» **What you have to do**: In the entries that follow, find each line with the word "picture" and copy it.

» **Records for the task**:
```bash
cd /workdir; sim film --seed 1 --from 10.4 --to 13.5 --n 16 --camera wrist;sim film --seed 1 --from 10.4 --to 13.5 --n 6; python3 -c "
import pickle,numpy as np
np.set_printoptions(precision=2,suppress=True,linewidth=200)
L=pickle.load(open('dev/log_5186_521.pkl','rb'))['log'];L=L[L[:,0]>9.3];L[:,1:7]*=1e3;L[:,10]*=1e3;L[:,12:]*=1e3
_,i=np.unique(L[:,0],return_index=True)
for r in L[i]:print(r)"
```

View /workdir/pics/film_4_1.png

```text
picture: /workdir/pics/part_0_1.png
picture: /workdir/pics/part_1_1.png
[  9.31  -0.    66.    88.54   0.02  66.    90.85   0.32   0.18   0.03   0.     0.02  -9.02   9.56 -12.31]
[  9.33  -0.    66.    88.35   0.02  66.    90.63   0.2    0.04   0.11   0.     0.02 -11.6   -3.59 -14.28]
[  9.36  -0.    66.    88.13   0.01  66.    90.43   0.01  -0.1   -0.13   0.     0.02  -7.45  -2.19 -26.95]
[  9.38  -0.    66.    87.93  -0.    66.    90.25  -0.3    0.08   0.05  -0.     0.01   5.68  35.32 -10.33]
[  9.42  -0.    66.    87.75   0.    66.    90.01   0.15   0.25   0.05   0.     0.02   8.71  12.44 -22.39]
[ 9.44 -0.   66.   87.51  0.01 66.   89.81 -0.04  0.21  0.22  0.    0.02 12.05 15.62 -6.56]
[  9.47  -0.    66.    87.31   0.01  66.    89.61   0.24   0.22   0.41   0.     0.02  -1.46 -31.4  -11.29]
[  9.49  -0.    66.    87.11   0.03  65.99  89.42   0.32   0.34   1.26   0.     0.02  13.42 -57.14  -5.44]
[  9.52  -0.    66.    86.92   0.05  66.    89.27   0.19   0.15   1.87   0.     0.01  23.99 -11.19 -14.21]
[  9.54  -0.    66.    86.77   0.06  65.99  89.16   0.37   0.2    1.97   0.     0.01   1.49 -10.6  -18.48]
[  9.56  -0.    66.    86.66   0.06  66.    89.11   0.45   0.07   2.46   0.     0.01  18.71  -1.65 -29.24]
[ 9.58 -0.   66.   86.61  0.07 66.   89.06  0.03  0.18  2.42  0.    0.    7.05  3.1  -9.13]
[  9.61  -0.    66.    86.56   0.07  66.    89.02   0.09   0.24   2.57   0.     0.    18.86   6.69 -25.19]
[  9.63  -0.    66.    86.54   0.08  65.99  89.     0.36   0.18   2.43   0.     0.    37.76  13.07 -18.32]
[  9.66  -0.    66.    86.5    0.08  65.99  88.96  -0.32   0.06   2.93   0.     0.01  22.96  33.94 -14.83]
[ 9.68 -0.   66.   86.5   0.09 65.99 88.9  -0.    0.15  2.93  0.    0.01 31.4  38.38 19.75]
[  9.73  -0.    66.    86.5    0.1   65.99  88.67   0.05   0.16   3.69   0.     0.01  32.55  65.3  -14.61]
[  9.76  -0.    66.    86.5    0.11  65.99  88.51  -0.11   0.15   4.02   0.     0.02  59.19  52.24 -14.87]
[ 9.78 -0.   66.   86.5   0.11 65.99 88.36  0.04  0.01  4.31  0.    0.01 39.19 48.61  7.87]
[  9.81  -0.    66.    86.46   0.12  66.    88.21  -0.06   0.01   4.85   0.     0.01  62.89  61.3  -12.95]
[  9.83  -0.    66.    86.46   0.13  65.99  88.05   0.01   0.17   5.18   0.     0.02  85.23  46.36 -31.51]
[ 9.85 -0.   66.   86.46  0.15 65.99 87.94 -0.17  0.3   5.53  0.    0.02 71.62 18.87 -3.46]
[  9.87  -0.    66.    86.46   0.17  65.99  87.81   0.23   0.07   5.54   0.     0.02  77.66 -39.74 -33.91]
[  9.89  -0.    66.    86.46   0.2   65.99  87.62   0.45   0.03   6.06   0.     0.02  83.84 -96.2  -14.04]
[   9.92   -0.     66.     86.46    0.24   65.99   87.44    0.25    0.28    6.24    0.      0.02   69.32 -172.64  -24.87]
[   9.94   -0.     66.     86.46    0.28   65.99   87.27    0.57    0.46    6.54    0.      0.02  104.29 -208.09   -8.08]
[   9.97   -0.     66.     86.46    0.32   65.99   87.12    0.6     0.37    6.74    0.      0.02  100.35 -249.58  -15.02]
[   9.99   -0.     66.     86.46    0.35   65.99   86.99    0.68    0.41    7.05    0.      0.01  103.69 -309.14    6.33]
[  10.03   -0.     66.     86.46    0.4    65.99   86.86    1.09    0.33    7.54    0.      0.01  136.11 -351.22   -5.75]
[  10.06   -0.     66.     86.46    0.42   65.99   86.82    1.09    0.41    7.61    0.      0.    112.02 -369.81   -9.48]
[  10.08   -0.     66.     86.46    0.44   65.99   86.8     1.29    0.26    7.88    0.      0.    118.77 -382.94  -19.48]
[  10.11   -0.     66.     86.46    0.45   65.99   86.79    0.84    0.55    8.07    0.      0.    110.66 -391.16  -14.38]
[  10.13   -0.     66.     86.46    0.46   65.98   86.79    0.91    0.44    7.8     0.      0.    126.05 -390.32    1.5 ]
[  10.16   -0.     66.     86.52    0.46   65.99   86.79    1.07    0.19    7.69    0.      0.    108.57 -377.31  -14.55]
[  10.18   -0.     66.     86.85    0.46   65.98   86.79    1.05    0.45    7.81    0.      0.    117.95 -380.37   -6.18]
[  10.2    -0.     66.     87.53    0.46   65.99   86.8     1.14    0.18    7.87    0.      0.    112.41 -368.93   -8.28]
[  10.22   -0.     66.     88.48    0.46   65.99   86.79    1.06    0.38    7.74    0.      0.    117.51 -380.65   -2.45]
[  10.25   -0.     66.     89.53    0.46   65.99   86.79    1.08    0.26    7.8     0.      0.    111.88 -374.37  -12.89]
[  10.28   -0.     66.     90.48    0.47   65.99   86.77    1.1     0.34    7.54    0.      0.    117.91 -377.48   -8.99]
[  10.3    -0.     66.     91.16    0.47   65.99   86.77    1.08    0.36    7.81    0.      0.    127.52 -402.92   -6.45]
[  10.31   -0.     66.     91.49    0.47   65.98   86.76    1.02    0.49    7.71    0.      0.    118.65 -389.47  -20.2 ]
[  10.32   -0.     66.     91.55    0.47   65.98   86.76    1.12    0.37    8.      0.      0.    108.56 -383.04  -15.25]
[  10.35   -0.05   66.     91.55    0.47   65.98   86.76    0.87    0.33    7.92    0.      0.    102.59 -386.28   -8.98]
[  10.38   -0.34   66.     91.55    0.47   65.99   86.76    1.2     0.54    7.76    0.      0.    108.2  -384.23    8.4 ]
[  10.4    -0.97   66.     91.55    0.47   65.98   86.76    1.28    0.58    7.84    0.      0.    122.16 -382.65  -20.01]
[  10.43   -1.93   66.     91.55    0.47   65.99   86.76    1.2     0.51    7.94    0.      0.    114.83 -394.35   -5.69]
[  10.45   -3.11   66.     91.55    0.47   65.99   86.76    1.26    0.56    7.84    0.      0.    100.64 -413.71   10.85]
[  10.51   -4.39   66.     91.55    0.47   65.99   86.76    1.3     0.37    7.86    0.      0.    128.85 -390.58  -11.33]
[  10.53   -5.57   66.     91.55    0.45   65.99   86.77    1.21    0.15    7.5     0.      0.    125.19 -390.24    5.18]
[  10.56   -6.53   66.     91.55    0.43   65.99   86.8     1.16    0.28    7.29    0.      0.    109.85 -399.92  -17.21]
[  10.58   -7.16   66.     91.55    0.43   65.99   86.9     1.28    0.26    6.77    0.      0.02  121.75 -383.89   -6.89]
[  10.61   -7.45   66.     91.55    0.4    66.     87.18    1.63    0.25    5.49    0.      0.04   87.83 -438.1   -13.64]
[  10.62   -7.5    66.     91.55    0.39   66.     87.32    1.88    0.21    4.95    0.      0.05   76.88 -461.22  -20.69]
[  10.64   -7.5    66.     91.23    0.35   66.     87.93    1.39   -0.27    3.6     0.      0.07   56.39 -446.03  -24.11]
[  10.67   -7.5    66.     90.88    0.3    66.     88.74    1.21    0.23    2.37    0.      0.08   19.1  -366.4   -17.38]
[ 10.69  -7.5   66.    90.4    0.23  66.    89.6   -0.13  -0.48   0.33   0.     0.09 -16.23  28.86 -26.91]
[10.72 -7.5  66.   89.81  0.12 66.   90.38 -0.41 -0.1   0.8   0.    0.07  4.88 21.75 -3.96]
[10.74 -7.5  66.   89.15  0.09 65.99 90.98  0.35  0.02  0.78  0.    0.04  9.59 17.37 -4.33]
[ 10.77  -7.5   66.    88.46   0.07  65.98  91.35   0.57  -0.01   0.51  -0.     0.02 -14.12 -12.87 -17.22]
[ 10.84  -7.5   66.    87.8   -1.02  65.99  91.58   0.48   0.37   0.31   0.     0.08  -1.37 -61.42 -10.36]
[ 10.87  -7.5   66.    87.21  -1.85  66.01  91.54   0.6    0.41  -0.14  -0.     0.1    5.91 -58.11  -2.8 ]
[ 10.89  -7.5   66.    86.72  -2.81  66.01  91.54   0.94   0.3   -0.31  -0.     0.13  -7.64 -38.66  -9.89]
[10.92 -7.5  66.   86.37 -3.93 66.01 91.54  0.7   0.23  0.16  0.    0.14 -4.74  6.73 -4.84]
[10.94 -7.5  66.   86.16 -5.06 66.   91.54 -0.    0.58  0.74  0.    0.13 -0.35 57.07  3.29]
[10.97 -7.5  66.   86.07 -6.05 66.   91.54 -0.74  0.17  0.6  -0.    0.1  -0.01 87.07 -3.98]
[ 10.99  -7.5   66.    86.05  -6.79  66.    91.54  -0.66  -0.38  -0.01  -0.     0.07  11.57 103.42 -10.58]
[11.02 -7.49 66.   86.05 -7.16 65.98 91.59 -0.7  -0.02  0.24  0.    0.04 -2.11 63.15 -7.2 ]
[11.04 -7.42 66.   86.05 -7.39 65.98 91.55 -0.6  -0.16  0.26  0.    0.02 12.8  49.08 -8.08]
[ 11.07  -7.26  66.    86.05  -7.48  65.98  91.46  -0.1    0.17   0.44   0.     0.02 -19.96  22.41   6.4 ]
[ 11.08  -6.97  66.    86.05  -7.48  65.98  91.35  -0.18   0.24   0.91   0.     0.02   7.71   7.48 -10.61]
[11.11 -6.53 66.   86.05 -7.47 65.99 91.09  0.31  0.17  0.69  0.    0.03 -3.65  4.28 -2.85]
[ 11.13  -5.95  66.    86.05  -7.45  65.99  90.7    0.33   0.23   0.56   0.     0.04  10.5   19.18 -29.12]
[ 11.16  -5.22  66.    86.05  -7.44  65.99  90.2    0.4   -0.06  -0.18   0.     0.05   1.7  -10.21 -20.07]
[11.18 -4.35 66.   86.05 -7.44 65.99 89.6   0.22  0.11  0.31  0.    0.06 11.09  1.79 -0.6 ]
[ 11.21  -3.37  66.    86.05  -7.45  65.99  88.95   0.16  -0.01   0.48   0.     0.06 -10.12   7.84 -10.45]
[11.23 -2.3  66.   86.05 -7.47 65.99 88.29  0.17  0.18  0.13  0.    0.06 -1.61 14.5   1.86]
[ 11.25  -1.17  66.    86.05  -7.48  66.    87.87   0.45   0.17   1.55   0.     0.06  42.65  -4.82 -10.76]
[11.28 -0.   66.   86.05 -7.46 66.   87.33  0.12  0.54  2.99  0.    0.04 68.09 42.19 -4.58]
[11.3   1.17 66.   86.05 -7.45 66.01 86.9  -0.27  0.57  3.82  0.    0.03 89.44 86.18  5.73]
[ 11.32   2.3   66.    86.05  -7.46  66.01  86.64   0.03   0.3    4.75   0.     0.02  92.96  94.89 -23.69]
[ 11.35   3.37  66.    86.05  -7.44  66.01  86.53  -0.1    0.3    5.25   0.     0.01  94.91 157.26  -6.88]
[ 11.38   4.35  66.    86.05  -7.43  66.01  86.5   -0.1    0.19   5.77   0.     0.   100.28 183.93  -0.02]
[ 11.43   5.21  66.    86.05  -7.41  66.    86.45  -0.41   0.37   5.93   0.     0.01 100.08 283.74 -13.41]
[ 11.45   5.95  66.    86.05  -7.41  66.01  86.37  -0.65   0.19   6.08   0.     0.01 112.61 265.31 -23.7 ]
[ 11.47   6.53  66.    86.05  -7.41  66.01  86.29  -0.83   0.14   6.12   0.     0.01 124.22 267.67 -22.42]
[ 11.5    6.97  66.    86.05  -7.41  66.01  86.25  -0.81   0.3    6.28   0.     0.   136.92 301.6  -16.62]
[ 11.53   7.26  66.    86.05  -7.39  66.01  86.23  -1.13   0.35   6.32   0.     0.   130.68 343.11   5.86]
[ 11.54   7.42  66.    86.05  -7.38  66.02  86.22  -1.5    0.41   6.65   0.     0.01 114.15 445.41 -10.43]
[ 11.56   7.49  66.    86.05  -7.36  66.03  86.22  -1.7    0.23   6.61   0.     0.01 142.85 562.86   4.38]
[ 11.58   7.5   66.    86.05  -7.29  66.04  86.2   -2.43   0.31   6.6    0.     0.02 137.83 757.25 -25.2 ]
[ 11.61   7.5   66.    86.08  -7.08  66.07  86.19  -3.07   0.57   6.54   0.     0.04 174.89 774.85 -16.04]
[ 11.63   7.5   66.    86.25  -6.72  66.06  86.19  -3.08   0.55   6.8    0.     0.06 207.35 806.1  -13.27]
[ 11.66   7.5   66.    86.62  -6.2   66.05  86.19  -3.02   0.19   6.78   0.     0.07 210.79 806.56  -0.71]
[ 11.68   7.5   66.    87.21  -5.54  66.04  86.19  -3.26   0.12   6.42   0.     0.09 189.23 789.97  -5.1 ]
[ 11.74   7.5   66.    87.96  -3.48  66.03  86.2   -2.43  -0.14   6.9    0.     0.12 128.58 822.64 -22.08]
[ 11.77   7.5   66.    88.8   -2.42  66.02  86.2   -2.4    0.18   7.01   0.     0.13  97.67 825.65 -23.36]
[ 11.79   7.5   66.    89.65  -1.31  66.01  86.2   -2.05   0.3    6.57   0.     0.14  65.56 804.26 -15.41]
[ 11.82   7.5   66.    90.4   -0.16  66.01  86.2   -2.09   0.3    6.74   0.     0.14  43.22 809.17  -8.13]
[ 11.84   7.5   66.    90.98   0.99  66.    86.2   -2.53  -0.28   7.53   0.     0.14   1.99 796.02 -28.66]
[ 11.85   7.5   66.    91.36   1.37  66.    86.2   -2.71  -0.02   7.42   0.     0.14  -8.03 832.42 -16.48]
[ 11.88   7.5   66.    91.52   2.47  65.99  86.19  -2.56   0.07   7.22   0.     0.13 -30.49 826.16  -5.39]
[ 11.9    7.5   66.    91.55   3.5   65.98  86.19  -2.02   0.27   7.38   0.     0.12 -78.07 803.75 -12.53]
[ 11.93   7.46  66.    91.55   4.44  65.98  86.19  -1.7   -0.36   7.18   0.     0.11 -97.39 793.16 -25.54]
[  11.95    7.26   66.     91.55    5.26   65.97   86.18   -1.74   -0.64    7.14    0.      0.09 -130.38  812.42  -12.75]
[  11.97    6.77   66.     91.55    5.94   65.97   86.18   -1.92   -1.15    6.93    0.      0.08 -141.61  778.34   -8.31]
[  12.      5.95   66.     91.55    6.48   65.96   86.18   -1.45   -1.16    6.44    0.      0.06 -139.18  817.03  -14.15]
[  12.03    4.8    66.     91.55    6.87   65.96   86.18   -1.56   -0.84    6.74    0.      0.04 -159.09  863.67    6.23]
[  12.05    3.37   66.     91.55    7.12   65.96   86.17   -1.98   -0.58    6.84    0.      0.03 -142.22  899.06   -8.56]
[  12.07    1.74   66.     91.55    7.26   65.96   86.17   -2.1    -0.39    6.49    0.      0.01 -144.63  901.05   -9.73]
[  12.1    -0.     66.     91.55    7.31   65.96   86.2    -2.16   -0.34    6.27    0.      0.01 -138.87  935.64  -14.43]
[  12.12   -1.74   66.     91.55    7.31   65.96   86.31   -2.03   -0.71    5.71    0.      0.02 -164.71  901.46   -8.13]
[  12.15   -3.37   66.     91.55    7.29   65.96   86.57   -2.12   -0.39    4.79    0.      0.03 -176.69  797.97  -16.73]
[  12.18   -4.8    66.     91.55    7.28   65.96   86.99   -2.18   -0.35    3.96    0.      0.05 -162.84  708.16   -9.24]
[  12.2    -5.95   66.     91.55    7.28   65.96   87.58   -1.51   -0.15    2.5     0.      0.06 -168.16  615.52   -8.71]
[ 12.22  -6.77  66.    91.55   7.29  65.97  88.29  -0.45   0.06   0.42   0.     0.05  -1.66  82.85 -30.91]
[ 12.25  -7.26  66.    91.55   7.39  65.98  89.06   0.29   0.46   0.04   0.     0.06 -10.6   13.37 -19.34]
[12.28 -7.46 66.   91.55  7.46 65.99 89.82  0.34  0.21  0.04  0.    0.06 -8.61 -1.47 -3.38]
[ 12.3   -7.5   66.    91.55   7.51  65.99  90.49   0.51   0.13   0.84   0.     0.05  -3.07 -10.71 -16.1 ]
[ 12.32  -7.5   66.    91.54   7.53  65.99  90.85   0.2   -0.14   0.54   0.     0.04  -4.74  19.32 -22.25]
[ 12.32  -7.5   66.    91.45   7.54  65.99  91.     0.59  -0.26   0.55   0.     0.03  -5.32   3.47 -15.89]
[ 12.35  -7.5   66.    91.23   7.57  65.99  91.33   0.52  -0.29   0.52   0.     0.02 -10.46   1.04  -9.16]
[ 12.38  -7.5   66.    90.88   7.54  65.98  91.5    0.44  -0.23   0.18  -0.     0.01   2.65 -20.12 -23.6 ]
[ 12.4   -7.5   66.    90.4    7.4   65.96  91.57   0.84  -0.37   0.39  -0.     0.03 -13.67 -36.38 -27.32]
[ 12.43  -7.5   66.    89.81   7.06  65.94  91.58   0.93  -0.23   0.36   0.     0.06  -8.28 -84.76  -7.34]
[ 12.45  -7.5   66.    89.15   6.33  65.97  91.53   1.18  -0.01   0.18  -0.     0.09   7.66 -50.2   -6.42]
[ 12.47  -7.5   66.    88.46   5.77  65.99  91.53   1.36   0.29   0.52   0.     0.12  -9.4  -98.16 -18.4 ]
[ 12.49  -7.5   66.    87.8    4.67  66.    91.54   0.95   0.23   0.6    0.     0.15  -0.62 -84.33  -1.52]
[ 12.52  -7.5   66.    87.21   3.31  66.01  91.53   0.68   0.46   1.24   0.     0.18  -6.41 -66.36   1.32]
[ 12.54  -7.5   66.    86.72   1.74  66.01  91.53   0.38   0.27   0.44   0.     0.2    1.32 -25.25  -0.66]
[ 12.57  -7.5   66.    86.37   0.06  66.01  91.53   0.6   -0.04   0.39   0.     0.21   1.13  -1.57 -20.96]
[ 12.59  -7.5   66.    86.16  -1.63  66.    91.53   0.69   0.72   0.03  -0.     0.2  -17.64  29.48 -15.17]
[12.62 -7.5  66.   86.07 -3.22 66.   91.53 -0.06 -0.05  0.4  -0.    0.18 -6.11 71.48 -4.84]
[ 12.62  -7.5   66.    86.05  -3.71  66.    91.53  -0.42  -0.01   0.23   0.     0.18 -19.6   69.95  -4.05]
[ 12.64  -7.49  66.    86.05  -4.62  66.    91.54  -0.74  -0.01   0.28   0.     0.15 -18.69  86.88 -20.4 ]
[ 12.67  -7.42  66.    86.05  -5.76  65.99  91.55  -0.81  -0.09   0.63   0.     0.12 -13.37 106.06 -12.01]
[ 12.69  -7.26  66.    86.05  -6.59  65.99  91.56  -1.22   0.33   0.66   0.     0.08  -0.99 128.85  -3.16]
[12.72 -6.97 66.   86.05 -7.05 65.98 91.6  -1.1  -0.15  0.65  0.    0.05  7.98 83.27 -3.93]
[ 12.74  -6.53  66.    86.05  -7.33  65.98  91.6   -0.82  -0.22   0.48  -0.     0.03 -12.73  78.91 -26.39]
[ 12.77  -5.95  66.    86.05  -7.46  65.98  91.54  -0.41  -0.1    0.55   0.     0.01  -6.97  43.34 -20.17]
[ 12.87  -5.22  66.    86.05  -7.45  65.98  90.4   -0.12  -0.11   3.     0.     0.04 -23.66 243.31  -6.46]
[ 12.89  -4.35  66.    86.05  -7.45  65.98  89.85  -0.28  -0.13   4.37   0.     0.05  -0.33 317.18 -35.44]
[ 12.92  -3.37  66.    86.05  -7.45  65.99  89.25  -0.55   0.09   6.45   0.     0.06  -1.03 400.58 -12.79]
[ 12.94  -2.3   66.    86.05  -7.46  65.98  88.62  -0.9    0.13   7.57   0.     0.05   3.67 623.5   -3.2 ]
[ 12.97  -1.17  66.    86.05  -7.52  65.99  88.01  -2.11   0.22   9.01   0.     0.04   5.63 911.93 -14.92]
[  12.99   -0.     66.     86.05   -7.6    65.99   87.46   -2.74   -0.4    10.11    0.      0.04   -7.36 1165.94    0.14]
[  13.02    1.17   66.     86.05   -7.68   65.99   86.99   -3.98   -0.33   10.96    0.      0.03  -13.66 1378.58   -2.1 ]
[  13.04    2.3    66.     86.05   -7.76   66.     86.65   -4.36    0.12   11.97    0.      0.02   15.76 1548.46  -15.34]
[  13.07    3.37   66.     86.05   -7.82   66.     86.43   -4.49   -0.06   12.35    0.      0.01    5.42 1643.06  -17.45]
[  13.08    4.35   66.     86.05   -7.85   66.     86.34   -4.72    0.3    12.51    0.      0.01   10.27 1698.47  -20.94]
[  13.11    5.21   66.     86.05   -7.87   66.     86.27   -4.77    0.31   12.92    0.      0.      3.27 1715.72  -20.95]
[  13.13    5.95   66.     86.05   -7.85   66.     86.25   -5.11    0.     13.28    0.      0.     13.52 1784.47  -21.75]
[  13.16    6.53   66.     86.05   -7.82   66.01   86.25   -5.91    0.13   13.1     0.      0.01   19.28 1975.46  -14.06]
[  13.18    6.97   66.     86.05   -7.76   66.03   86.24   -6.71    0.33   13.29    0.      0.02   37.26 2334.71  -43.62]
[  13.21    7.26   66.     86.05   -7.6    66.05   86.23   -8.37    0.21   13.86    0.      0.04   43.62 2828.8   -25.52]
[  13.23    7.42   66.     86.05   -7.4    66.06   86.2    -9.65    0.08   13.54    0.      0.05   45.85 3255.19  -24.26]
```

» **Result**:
picture: /workdir/pics/part_0_1.png
picture: /workdir/pics/part_1_1.png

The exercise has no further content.